I would suggest that you start writing the story first and see how far you get with it. It could be that you only have enough for a single novel, a novella, or even just a short story. If however, you find yourself over a thousand pages in with the ending still far away, then you would be justified in releasing it as multiple books. The story should be as long as it needs to be, no more and no less.
 

A. E. Lowan

Forum Mom
Leadership
A. E. Lowan Wow! I got something for the summer vacation. I didn’t know it’s going to be so long. By the way, I got only Vampire and dhampirs go together to a school yet. And I know that sub-plots can be problems like fights (with friends), love & desire, etc. Do you have any tip there?
Take it one step at a time. Conflict drives story. Even small conflicts keep things exciting. I write character-driven urban fantasy, so if it were me, I would begin with the characters. Who are they? What are their motivations? What brings them to this school? Why are there vampires and dhampir going to school together? Are there social/class differences between them?

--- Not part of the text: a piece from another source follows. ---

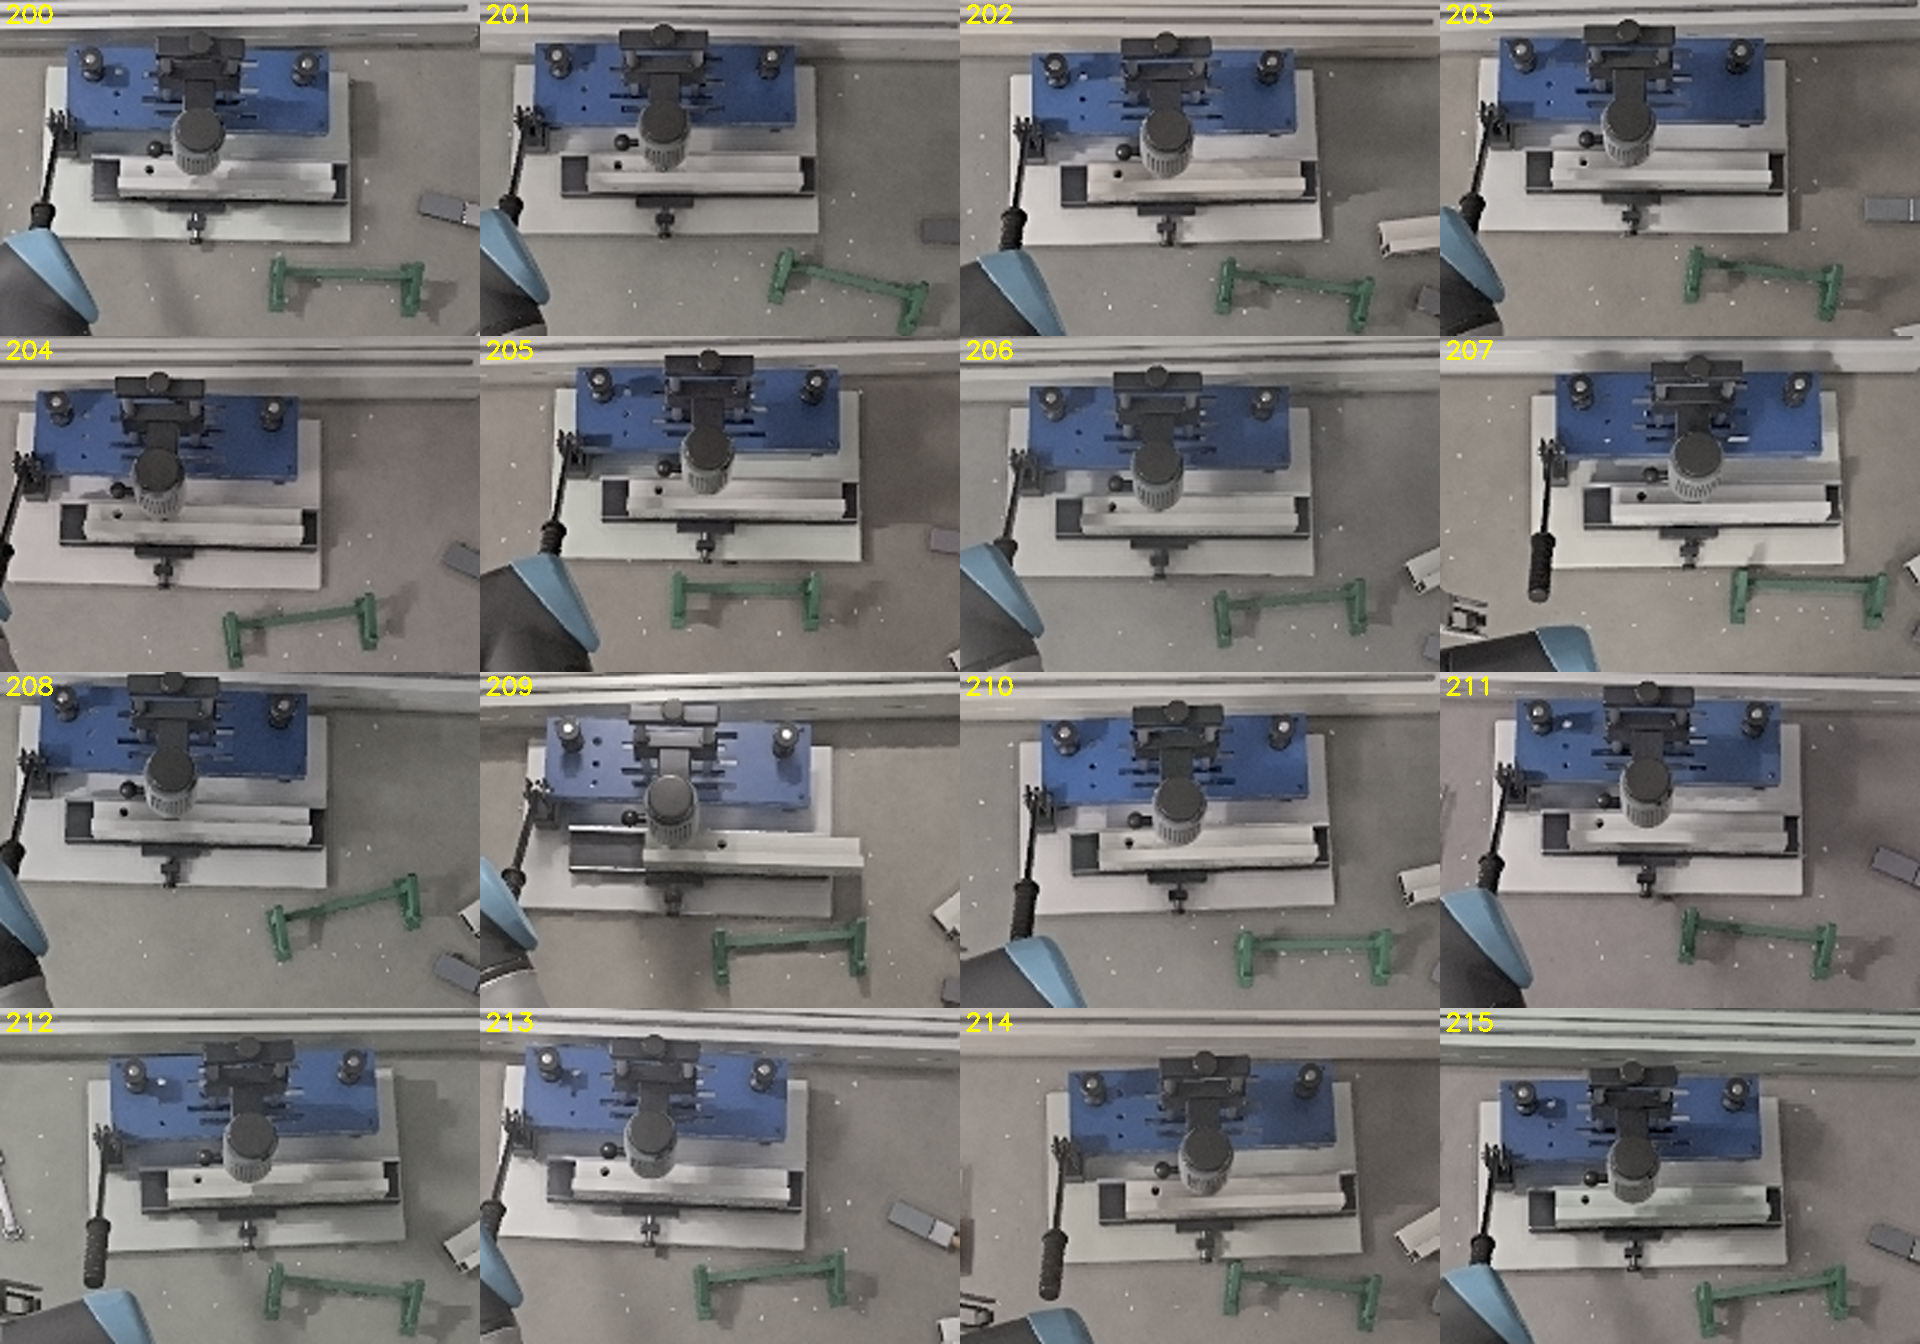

I like to have a handful of subplots serving the books main plot, and you need to make sure to keep track of them. Subplots, for me, will normally arise from the characters themselves. In our first book, we (I'm one of a three person writing team) ended up with a wizard physician who turned out to be a stimulant addict, and the addiction was killing her. Major subplot. There were also developing relationships to follow and a succubus bent on revenge. All subplots.

Think of your story as a tapestry where you interweave your plot and subplots together.